Is the FogCreek/wetty repository in production?


#1

Can you tell me if FogCreek/wetty is currently in production. I am considering making a pull request but if there is non-public changes then their would be too many conflicts.


#2

That’s not the code that’s currently in production. I don’t think we have anything secret in our wetty changes. If you’re interested, we can get that repo up to date. What were you planning to add?


#5

Any update @Tim? :blush:


#6

Hi @nathfreder,

we’ll let you know when it’s available, unfortunately we can’t give you an ETA right now :frowning:


#7

Thanks, just wanted to make sure that it did not fly under the radar.


#8

Hi @nathfreder,

What’s in FogCreek/wetty is now up to date with what’s in production. Please feel free to make a pull request, and we’ll be happy to take a look. Sorry for the delay!


#9

Great, was it only one commit?


#10

I would also like to know how Wetty connected to the container? Is it run on the container or remotely connected to the container.


#11

It’s remotely connected. We’re running pty.js on the server.


#12

I think that I understand. I’ll try to explain it back to you and see if it is correct. To my understanding you are sending the data from pty.js (container) through WebSockets to Wetty?


#13

Yes, that’s right. What kind of improvements were you thinking of making?


#14

I was thinking of creating a WebSocket server so that you can programatically run commands and see their output. My use for this is creating a GitHub App that auto-deploys to a project and something like Netlify’s Command Line.


#15

Ah, I see.

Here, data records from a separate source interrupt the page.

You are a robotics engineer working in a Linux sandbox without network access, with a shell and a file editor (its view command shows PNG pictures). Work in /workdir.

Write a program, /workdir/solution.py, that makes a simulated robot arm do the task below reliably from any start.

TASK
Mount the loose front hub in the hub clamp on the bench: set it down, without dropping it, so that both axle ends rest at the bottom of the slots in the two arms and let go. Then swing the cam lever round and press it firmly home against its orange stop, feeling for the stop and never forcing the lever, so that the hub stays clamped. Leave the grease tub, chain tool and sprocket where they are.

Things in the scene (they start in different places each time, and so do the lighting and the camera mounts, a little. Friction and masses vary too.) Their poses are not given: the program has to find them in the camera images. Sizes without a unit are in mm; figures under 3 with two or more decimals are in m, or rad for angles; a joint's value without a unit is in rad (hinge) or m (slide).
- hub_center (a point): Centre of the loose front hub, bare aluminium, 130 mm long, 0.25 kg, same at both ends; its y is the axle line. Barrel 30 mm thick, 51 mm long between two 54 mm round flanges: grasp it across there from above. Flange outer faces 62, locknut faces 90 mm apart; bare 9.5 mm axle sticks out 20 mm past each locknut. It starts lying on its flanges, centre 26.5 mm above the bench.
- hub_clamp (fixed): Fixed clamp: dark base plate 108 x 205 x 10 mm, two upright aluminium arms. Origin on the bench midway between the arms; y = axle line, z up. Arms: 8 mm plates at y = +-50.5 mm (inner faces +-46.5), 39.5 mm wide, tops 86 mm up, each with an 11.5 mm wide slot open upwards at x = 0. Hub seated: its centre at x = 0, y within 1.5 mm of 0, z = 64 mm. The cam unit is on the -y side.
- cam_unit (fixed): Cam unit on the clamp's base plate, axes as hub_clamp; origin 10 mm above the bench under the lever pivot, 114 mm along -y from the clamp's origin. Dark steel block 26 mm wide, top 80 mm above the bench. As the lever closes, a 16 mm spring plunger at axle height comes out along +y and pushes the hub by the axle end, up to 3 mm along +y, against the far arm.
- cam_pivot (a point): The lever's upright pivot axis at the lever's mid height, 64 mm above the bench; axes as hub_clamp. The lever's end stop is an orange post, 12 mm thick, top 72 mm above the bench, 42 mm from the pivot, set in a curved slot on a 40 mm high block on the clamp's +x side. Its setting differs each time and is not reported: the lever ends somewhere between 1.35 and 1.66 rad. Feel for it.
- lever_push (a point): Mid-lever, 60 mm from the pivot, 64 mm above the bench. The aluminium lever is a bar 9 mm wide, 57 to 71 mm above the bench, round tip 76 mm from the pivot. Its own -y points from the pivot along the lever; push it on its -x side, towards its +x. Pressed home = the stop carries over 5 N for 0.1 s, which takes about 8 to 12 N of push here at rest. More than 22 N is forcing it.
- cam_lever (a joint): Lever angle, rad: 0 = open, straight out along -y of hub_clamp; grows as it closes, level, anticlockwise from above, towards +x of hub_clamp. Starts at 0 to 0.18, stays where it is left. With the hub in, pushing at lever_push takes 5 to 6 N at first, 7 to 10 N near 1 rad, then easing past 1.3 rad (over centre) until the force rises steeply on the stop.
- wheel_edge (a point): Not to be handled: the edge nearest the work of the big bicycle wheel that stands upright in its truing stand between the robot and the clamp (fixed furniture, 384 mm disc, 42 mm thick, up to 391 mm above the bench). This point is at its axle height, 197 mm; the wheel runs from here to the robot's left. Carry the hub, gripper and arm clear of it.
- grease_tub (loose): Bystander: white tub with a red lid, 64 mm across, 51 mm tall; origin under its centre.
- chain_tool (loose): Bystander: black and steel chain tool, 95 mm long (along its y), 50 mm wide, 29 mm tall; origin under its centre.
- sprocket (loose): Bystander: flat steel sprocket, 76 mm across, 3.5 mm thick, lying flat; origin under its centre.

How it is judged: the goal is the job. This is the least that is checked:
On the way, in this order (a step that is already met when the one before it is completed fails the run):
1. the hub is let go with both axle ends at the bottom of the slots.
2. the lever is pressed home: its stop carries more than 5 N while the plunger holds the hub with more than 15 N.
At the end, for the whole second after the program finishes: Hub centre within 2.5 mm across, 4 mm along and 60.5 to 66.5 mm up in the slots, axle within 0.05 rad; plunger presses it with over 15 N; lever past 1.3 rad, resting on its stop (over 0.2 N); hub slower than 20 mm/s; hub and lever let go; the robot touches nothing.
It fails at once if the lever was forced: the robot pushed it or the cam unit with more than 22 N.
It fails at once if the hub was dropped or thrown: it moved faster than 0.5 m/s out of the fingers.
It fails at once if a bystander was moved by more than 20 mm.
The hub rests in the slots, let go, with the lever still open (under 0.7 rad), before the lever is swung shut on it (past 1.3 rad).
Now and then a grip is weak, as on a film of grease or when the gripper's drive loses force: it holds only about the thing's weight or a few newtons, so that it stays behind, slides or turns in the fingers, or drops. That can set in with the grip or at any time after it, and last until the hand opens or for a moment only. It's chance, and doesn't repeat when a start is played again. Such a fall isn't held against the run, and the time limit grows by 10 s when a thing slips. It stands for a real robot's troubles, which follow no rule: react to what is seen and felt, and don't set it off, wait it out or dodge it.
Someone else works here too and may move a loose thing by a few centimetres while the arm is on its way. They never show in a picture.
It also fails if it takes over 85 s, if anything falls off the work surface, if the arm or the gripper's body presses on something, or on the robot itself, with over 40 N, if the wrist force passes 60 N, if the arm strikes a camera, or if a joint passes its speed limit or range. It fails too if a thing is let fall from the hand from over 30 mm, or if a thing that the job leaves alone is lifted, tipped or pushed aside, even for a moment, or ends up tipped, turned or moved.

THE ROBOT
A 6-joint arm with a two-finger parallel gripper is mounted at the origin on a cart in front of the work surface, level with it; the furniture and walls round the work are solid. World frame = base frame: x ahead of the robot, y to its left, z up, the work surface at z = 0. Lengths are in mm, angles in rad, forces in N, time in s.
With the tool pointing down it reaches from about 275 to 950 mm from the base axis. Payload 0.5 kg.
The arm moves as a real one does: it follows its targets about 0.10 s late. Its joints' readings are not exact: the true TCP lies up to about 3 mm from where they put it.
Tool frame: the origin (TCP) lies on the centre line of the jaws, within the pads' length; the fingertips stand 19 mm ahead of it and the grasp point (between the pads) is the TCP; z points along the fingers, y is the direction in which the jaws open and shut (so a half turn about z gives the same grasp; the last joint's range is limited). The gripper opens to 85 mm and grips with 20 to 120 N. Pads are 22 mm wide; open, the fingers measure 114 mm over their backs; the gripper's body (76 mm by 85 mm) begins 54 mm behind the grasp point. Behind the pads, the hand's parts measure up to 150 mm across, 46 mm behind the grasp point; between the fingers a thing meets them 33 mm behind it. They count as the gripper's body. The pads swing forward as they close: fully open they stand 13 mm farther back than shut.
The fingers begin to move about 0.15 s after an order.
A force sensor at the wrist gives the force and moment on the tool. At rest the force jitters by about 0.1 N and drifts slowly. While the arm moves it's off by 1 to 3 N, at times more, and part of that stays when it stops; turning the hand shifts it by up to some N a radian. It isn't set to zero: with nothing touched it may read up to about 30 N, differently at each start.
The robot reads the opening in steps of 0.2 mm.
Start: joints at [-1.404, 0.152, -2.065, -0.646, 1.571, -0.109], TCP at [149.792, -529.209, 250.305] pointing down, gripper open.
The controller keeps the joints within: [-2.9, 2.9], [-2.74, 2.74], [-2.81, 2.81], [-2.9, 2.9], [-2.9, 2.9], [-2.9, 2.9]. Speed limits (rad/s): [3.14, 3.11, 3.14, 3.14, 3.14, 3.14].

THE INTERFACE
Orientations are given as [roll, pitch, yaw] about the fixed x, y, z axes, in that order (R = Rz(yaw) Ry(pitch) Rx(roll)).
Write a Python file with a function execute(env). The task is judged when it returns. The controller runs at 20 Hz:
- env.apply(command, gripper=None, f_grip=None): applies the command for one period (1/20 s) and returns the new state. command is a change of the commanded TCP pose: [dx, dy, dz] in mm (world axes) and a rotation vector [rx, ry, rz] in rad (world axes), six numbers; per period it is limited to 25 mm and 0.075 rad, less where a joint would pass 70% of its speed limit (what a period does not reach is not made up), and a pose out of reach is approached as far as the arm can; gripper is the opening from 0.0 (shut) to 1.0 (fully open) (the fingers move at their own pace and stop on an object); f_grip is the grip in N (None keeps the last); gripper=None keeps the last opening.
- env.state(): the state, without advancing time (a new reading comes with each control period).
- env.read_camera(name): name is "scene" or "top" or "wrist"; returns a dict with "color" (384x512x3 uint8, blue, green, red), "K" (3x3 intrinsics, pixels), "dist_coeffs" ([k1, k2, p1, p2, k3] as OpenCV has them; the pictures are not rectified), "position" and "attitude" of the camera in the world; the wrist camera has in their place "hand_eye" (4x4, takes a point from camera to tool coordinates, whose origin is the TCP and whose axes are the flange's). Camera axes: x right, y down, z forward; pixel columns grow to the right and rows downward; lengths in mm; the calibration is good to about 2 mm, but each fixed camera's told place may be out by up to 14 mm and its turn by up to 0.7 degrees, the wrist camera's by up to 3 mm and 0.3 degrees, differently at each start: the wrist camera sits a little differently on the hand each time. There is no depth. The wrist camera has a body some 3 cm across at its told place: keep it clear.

If that’s what you’re looking for wait a couple of days - we’re adding an endpoint to the API that runs a command in the container and returns the output.


#16

Wow! Thanks! Can you update me on when this will be available?


#17

Deployed :slight_smile:
You can use it by POSTing to https://api.glitch.com/projects/<projectId>/exec?authorization=<your glitch token>

The body of the request is JSON:

{
command: ‘something to do’
}

You’ll get back a JSON object:
{
stdout: ,
stderr:
}

You can get your token by looking in the Chrome developer console on the network tab, and searching for routes with ‘authorization=’. They’ll look something like this:

https://api.glitch.development/projects/2cf71ab0-3fb3-4da0-b677-0b193c6207fd?authorization=<token>

Don’t let anybody have that token - it’s your Glitch identity. This part will be easier soon.


#18

What about streams? Is that implemented?


#19

No, right now you can only send a command and get back the results.


#20

It it coming in the future?


#21

I’m not exactly sure what you mean by streams.


#22

I mean processes that do not exit. For instance if you were running node app.js and wanted to see the logs as they come out compared to echo Hello! which exits immediately.